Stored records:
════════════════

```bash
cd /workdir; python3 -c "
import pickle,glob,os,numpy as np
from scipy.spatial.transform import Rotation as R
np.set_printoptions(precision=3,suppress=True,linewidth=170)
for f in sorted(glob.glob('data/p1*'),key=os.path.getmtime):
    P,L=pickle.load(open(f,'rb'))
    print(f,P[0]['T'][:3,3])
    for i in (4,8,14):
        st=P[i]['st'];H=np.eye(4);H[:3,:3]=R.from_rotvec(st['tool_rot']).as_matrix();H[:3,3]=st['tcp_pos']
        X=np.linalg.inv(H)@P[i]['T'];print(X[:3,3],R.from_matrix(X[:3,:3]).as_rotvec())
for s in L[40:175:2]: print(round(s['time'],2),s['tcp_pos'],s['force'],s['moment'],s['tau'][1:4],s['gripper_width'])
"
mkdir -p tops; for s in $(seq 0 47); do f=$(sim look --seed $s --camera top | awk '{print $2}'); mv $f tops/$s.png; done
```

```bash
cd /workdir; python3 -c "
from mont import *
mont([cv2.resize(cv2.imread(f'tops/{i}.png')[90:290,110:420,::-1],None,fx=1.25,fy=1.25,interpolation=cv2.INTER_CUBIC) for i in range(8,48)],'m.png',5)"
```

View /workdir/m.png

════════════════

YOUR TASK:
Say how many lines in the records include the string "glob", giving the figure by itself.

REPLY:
2